Fresh from winning two Juno awards, Dan Mangan arrived in Brighton for the first of his UK shows to support his third record Oh Fortune. Mangan's appeal is growing quickly outside of his native Canada, and for the small but sold out audience on the south coast, it was a chance to experience an intimate evening with a man who has much larger stages to play on the horizon.
With a crowd suitably warmed up by the hometown talents of cellist Abi Wade, and the prog rock of Toronto based Zeus (including a surreal cover of Genesis staple 'That's All'), Mangan unassumingly appeared on the small stage. Dressed in a army style medic's shirt, complete with a red cross on the back, you could be forgiven for thinking that Mangan had arrived to dish out some musical first aid. In many ways over the next hour he did, although I suspect his dress code was also a sly nod to recent single 'Post War Blues'.
Starting his pre-birthday show with a jazzy and slow burning instrumental piece was also a brave move. Thematically it fitted with much of the material from the most recent record, but it also demonstrated to the assembled crowd of no more than 250 just how big his band could sound in such a small space. The set that followed was heavily indebted to tracks from Oh Fortune, showcasing the talents of his one man brass section, although earlier material sat comfortably alongside these tracks..
It was also a set with a heart. Two songs in particular were delivered with heartbreaking sincerity midway through the evening. Mangan explained how his view on life was changed when he was sent on a trip to Guatemala by his mother. She was keen for him to not grow up as a 'brat' in the comfortable surroundings of suburban Vancouver and so at the age of 17 Mangan saw first hand the aftermath of civil war in the Central American country. That experience informed the melancholy lyrics of 'Starts With Them, Ends With Us'. The second track in this one-two gut punch was 'Basket' which reflects on the twilight of a life and was here dedicated to Mangan's dead grandfather.
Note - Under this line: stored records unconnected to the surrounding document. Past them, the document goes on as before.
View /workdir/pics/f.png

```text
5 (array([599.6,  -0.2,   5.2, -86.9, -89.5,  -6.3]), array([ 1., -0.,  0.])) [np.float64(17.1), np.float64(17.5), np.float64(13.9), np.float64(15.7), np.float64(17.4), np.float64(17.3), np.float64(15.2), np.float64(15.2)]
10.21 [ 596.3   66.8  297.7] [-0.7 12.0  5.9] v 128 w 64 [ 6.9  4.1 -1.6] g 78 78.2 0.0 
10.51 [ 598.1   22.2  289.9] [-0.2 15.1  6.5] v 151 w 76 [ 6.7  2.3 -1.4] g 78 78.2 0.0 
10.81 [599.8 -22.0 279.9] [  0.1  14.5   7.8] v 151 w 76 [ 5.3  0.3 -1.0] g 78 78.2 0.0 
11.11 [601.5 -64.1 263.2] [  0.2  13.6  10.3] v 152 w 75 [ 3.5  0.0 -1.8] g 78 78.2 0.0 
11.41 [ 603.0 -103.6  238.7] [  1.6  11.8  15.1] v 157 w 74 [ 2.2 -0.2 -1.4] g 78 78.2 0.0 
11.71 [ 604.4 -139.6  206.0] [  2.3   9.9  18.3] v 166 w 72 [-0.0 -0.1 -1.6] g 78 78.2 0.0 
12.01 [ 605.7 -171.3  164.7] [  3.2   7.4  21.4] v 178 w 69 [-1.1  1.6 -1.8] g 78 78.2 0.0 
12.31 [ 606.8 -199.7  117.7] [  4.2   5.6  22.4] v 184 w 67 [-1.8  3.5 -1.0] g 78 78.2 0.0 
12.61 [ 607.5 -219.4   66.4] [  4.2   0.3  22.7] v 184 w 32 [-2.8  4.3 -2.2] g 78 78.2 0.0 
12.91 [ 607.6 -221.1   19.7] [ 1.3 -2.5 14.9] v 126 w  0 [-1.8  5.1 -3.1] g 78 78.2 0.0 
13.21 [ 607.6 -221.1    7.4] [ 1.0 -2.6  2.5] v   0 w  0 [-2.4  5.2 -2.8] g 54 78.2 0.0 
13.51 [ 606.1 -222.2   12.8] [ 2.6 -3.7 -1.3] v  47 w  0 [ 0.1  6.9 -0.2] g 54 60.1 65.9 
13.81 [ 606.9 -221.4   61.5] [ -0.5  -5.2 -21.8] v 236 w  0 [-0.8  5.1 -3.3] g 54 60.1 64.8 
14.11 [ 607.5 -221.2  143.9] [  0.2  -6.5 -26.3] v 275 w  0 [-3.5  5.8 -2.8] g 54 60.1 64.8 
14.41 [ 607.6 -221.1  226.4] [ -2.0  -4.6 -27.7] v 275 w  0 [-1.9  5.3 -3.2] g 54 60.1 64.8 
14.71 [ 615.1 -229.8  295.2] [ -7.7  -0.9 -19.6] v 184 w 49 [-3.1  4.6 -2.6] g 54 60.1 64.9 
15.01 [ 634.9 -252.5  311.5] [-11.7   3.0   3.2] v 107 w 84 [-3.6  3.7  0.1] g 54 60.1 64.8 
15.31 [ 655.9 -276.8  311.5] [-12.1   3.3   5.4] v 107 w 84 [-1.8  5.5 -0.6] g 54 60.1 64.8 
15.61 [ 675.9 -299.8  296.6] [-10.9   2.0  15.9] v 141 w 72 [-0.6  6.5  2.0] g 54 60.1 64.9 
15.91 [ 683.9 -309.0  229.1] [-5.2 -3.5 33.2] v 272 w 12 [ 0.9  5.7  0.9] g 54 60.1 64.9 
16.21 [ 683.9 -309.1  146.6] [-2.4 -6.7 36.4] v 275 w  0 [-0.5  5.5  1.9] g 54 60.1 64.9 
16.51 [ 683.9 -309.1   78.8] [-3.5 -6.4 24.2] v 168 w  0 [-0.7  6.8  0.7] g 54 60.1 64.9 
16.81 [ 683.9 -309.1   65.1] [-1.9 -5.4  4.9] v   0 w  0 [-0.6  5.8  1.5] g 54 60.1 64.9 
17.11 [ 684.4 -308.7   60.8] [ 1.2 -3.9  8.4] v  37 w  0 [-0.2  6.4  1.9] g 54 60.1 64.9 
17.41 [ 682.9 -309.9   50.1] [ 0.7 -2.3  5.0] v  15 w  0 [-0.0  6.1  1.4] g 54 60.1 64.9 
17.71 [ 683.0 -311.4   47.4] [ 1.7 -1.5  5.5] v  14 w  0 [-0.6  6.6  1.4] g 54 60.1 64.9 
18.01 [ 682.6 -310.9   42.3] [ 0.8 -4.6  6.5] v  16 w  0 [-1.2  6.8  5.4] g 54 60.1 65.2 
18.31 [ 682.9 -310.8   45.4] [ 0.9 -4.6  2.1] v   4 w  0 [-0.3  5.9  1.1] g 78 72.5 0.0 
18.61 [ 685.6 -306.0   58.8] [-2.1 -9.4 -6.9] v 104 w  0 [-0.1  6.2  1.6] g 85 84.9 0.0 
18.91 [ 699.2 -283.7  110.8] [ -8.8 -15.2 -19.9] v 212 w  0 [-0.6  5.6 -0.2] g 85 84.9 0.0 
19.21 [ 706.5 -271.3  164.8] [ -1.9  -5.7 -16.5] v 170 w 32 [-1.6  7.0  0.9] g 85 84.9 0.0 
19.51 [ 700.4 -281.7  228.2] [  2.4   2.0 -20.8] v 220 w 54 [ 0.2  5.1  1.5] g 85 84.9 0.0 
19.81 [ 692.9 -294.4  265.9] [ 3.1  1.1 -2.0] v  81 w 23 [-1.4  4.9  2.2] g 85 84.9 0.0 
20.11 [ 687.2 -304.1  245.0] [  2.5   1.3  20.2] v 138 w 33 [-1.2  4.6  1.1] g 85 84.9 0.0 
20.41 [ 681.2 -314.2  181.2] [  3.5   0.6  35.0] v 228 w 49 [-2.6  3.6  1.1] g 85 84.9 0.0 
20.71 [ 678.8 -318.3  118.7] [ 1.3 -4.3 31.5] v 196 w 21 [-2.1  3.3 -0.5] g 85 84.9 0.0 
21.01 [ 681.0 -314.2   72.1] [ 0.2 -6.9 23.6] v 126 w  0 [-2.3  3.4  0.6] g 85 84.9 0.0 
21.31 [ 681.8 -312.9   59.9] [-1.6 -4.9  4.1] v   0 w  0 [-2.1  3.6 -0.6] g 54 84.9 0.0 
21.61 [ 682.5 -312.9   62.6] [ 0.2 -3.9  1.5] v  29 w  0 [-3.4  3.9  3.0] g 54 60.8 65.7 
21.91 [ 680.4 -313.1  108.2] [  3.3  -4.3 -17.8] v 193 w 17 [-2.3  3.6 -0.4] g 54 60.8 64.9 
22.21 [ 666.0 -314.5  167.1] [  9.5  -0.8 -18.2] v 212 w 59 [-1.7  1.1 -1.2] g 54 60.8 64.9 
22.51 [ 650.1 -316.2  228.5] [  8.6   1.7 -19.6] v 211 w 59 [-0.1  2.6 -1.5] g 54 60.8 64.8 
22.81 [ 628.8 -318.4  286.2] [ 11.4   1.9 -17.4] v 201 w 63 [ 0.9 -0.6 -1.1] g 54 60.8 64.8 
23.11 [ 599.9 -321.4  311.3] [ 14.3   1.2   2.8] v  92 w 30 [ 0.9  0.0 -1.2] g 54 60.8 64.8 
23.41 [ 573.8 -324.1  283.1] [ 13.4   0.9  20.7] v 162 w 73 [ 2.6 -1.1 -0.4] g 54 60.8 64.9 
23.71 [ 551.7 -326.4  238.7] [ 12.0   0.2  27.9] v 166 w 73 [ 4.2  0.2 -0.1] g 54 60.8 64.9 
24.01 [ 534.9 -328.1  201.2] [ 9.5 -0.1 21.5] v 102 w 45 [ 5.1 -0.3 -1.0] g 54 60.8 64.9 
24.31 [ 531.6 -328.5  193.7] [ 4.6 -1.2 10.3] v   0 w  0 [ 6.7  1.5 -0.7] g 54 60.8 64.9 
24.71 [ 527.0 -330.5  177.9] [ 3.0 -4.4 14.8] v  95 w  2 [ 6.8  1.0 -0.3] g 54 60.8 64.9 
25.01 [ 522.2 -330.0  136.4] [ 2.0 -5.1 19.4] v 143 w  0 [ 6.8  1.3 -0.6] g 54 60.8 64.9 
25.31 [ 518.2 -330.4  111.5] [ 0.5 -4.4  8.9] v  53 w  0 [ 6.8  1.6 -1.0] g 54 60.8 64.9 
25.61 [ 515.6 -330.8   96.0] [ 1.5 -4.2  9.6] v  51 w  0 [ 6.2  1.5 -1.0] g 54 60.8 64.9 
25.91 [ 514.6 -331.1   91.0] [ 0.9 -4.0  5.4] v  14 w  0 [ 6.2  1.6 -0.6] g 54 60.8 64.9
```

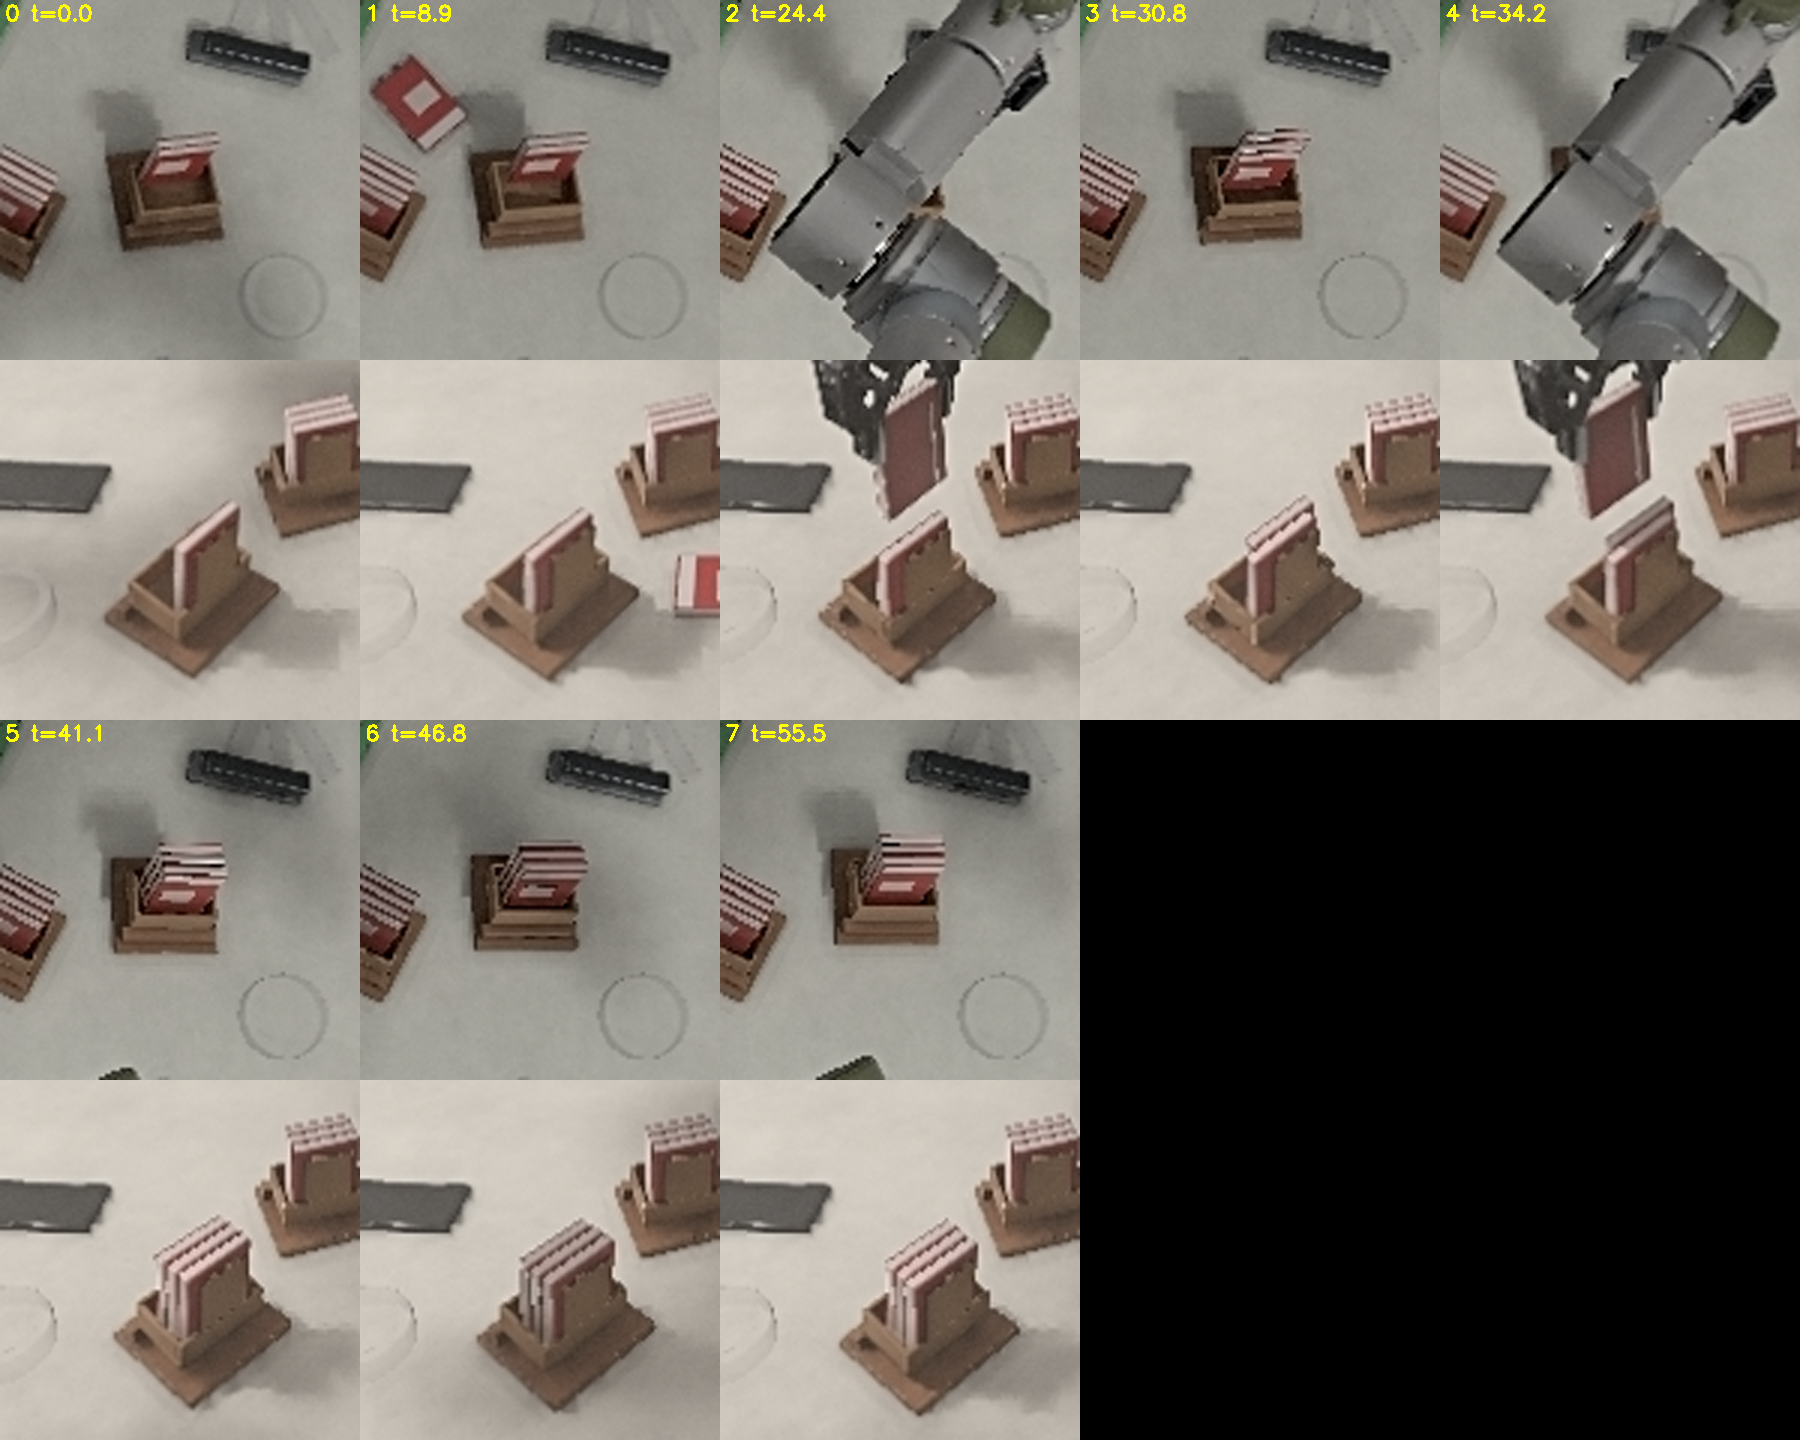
However, despite these more emotionally revealing moments, there was also room for joyous singalongs. 'Robots' and Oh Fortune standout track 'Rows Of Houses' closed the main part of the set with suitably raucous audience participation. Mangan then invited members of Zeus on to the stage for part of a memorable encore. In the knowledge that Mangan was within hours of turning 29 he seemingly turned the final few songs into an impromptu party. This included a homage to one of his musical heroes Elliott Smith (a cover version of XO's 'Waltz #2), and a final acoustic number, during which he stood on a stool in the middle of the crowd while orchestrating the room in choruses of ooh's and aah's.
There's very little to fault Mangan on then, he's managed to get a band of 5 musicians to sound even bigger than they did in the studio. He's also managed to balance songs with a conscience with those that demonstrate a more celebratory and lighter touch. With larger venues and festival performances in the months ahead, Mangan's show will be a little less personal, but it will still be sure to win him over some new fans.